Doc ref: 32371/03 • ECHR ID: 001-79631

Document date: February 8, 2007

Cited paragraphs only

THIRD SECTION

DECISION

AS TO THE ADMISSIBILITY OF

Application no. 32371/03 by Mehmet KARAYAZGAN against Turkey

The European Court of Human Rights ( Third Section), sitting on 8 February 2007 as a Chamber composed of:

Mr B.M. Zupančič , President , Mr R. Türmen , Mr C. Bîrsan , Mrs E. Fura-Sandström , Mr E. Myjer , Mrs I. Ziemele , Mrs I. Berro-Lefèvre, judges , and Mr S. Quesada , Section Registrar ,

Having regard to the above application lodged on 25 August 2003,

Having deliberated, decides as follows:

THE FACTS

The applicant, Mr Mehmet Karayazgan, is a Turkish national who was born in 1955 and lives in Şanlıurfa. He was represented before the Court by Mr Mustafa Eraslan, a lawyer practising in Istanbul .
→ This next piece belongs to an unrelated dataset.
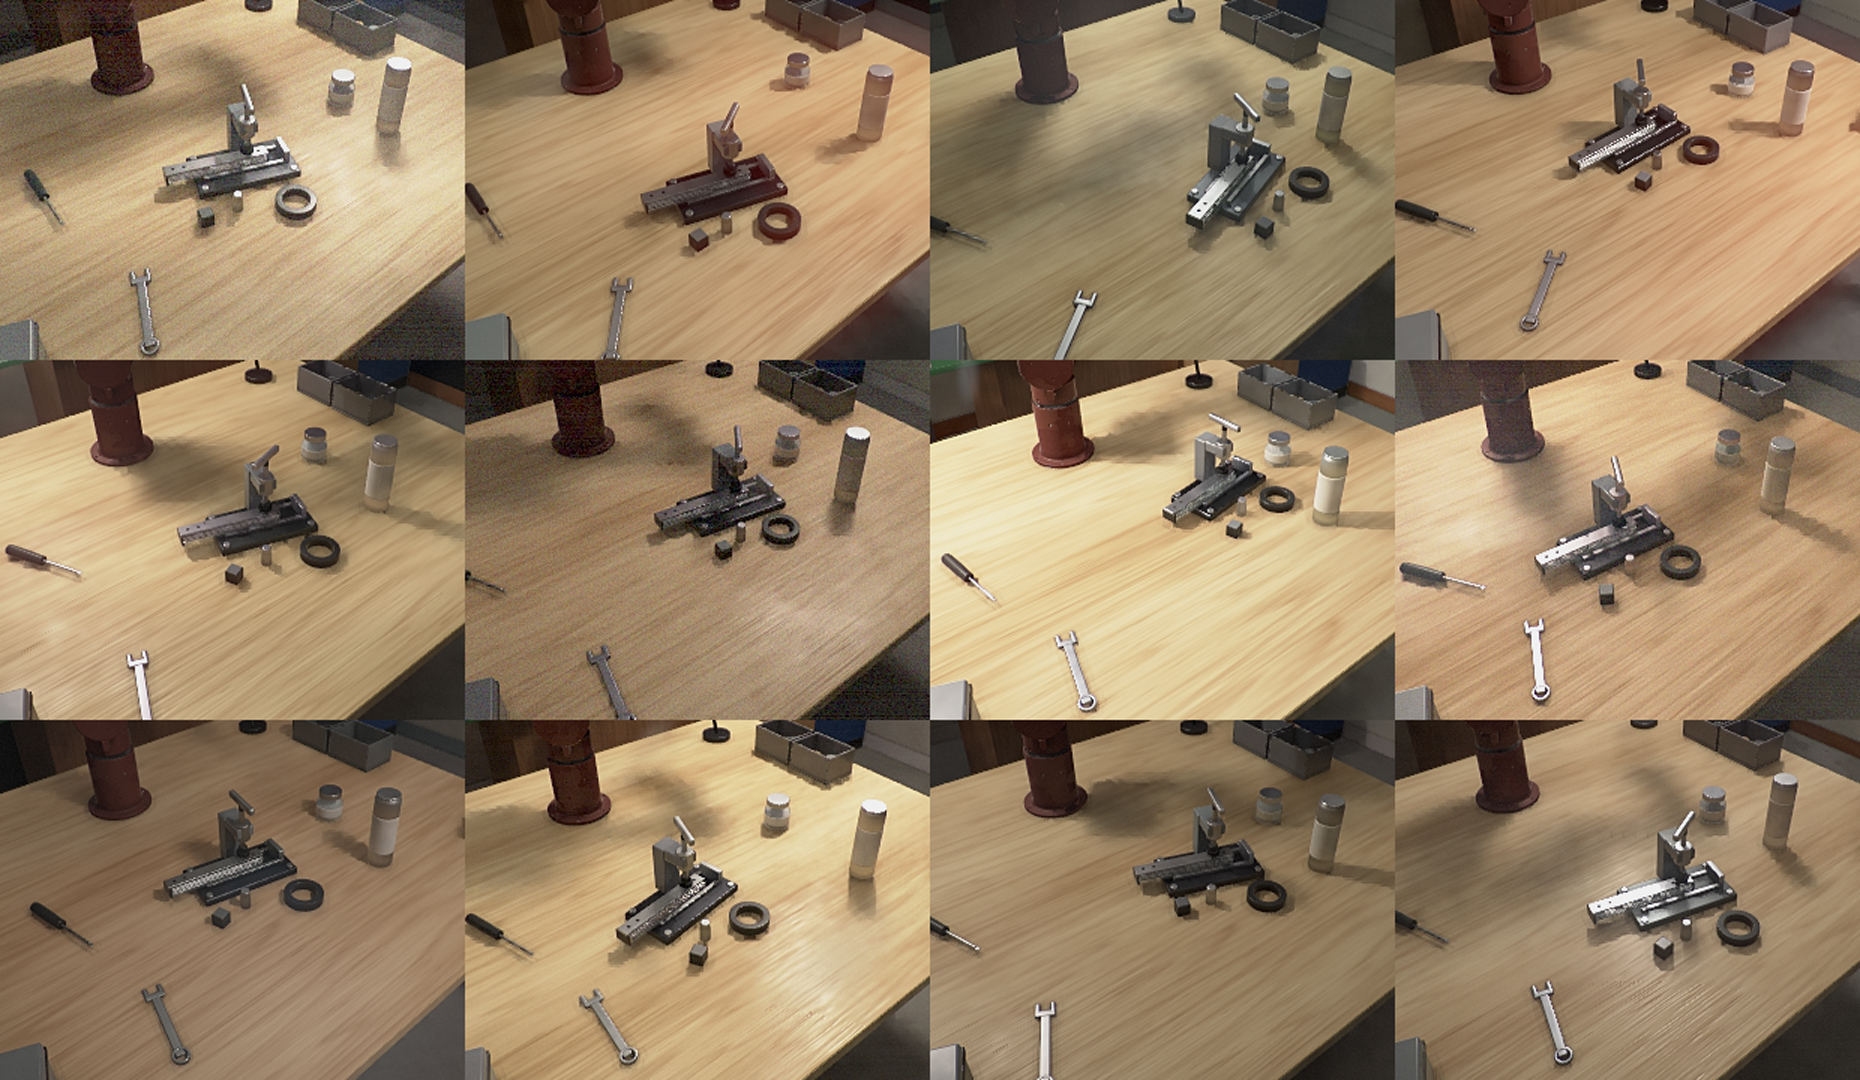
The facts of the case, as submitted by the applicant, may be summarised as follows.

The applicant inherited a plot of land from his father in Birecik. This land was in the possession of the applicant ’ s father for about 50 years. However, neither his father nor the applicant had the title deed to it.

In 1996 the authorities started the construction of the Karakamış Dam. As the applicant feared that his land could be submerged in the waters of the dam, on 30 September 1997 he initiated proceedings before the Birecik Magistrate ’ s Court, and requested that this plot be registered in his name. He based his case on his father ’ s uninterrupted possession for more than 30 years.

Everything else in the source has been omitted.